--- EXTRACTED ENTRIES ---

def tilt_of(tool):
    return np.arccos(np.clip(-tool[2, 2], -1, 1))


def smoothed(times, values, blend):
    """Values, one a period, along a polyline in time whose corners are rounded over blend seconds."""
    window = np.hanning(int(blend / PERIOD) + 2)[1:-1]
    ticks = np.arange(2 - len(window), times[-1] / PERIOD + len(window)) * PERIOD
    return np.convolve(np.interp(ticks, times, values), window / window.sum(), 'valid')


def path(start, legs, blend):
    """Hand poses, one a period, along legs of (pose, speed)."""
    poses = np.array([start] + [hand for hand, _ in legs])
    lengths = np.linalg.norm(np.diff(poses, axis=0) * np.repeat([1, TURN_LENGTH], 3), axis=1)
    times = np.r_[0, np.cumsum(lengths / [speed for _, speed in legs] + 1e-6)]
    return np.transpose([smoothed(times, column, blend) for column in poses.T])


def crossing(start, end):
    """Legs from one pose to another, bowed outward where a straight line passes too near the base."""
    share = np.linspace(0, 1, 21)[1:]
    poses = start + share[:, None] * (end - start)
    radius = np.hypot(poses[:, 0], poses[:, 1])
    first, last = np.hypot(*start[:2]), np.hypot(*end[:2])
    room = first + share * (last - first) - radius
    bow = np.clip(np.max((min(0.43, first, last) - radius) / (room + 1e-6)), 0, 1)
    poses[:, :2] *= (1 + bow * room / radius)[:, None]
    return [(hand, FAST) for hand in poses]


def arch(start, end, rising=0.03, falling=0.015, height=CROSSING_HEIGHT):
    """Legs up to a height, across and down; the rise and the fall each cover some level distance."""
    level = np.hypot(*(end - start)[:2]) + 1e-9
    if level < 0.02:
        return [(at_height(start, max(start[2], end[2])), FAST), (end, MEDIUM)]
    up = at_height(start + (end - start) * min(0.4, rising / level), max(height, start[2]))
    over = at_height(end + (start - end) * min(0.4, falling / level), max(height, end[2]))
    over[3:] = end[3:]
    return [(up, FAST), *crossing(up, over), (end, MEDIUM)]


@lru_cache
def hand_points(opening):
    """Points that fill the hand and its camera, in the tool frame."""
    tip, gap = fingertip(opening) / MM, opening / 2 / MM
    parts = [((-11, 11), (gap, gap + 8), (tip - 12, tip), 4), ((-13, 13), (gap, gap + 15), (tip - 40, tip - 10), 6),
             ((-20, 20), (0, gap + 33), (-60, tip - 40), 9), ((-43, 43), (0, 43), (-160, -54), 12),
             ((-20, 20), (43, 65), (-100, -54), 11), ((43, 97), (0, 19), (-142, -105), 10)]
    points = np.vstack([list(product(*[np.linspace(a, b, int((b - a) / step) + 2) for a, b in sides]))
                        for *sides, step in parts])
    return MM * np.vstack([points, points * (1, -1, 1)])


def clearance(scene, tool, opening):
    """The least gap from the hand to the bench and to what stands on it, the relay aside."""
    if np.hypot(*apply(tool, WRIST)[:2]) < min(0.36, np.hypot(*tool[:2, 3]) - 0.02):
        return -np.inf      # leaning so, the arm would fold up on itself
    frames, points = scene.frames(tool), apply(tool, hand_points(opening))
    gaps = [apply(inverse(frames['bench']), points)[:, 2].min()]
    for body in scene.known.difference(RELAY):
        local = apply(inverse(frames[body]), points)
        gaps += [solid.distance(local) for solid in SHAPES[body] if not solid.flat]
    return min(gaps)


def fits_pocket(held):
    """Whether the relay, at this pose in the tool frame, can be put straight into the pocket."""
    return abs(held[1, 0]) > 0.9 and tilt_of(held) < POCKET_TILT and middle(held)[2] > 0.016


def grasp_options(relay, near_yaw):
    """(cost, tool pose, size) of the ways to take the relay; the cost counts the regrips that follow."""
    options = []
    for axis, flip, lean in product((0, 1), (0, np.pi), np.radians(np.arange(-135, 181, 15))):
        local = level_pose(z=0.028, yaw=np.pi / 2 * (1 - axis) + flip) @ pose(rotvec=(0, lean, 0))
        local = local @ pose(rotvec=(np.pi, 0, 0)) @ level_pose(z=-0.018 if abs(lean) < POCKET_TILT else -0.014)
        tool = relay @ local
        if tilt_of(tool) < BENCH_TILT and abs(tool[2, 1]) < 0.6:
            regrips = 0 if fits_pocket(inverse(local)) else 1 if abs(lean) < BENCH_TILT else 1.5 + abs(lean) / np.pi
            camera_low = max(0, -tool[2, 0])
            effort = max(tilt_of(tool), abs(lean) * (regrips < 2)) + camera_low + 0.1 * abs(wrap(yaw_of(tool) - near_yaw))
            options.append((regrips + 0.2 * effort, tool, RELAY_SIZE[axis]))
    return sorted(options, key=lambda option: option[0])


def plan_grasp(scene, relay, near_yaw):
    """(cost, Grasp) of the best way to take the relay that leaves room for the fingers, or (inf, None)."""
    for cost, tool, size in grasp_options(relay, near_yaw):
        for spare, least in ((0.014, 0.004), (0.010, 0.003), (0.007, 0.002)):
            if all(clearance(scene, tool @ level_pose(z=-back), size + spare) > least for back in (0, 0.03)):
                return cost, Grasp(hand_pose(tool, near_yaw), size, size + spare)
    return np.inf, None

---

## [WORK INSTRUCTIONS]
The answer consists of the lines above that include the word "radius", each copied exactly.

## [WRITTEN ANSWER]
    radius = np.hypot(poses[:, 0], poses[:, 1])
    room = first + share * (last - first) - radius
    bow = np.clip(np.max((min(0.43, first, last) - radius) / (room + 1e-6)), 0, 1)
    poses[:, :2] *= (1 + bow * room / radius)[:, None]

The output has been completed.